Nick Serota was in Sydney this week, courtesy of John Kaldor, to deliver an address on art education. The former director of the Tate galleries, now head of the Arts Council, is an object lesson in leanness and austerity. There is an absolute focus with everything he says and does, with no wastage. One would imagine Serota’s personal style would fit him up to be an apologist for the cutbacks and belt-tightening that most governments around the world seem ready to inflict on the arts. Instead, he is a formidable advicate for art and art education, able to argue his case from an economic point-of-view, and from a broader cultural perspective.
Serota reminded his audience that it was John Maynard Keynes who stood behind the formation of the Arts Council in 1946. Keynes saw value in the arts, and in the ideal of a broad liberal education, that has been jettisoned by economists weaned by Chicago School economic rationalism, who have sought to put a dollar value on everything. Yet when we forsake the qualitative for the purely quantitative we lose much of what makes us human.
Speaking to the slogan formulated by artist, Bob and Roberta Smith – All Schools Should Be Art Schools – Serota noted that knowledge today can be obtained with the flick of a button, meaning that creativity and imagination should take priority in any meaningful education system. He quoted research that showed how students that excell in arts-based subjects tend to do better in other subjects as well.

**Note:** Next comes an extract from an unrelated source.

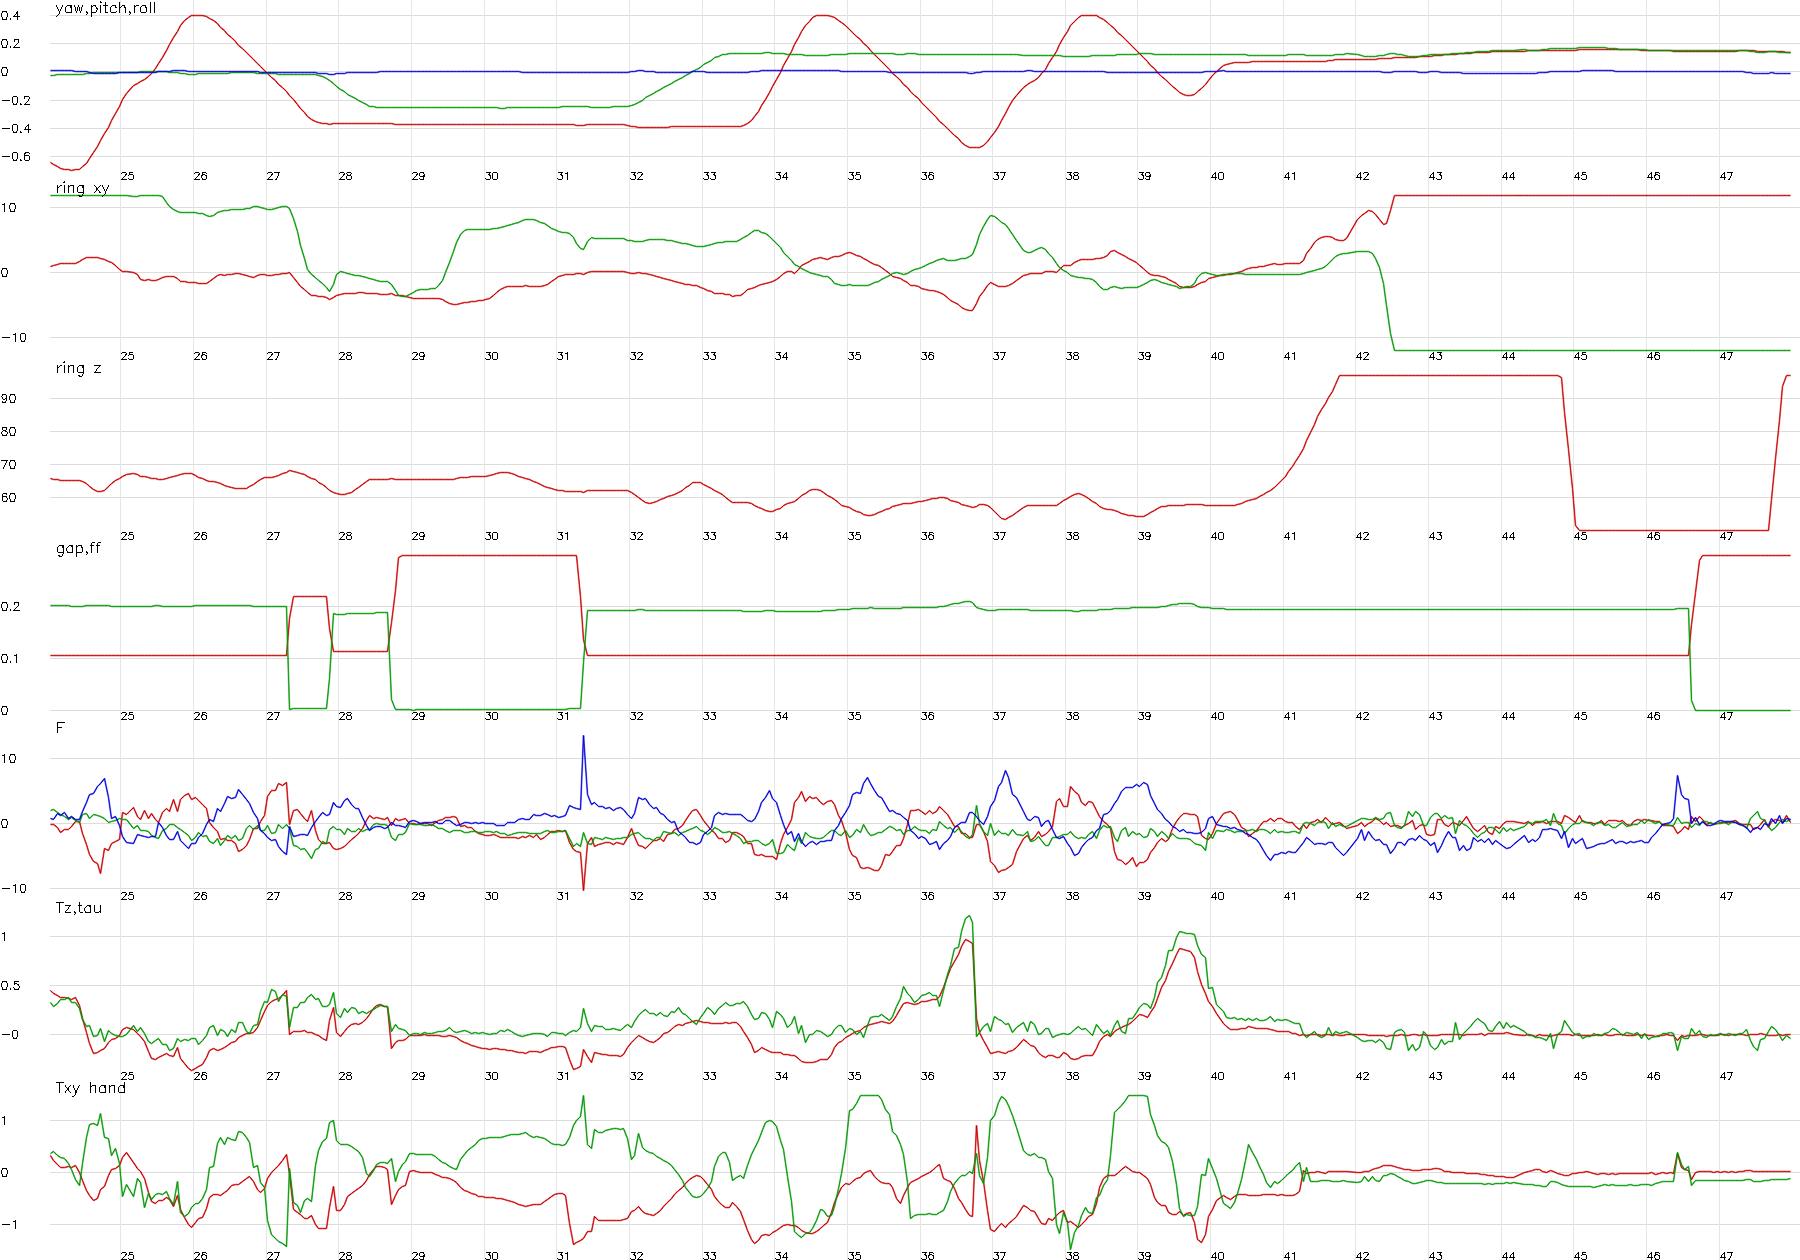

All these arguments have been rehearsed many times in many parts of the world. The problem is getting narrow-minded politicians and bureaucracies to take them seriously. To this end it was amazing to hear the NSW Minsiter for Education, Rob Stokes, use words like “ontological” and “ heuristic” in a brief preliminary address. Mr Stokes also outlined a progressive – almost futuristic – vision for reforming the NSW education system. It was startling, to say the least, given this government’s appalling track record on supporting the arts, and the cultural vandalism apparent in the plan to move the Powerhouse Museum. One suspects Mr Stokes will have either a brilliant career or a brief career.
As for his educational vision, I’ll believe it when I see it in action.
This week’s column is devoted to the first ever Bangkok Art Biennale, which turned out to be the best of the four Biennales I visited in the space of a fortnight, outdistancing the shows in Busan, Gwangju and Seoul. The latter, at Seoul Media City, was nothing short of an embarrassment. Gwangju was much better, although rather too big and too ambitious for its own good. Busan got closest to the mark, being a more focused affair, with a better core group of artists.
Bangkok, on the other hand, had a few genuinely inspired moments, and provided an important showcase for talented local artists. There was a palpable commitment and enthusiasm that suggests this show will be around for many years to come, if only Thailand can enjoy a decent stretch of political stability.
The movie under consideration this week, is Michael Moore’s Fahrenheit 11/9– a typically frustrating, immoderate performance for this film-maker-activist. There’s never a topic that doesn’t provoke Moore into going over-the-top, but the rise of Donald Trump and the appalling acts of Michigan Governor, Rick Snyder, provide plenty of fuel for his indignation. If one can deal with the showmanship and the selective nature of his facts, Moore presents a devastating portrait of the United States in decline. While he also celebrates acts of popular resistance and wants us to see there is another side to American life, he has assembled enough damning facts to sabotage any bursts of optimism.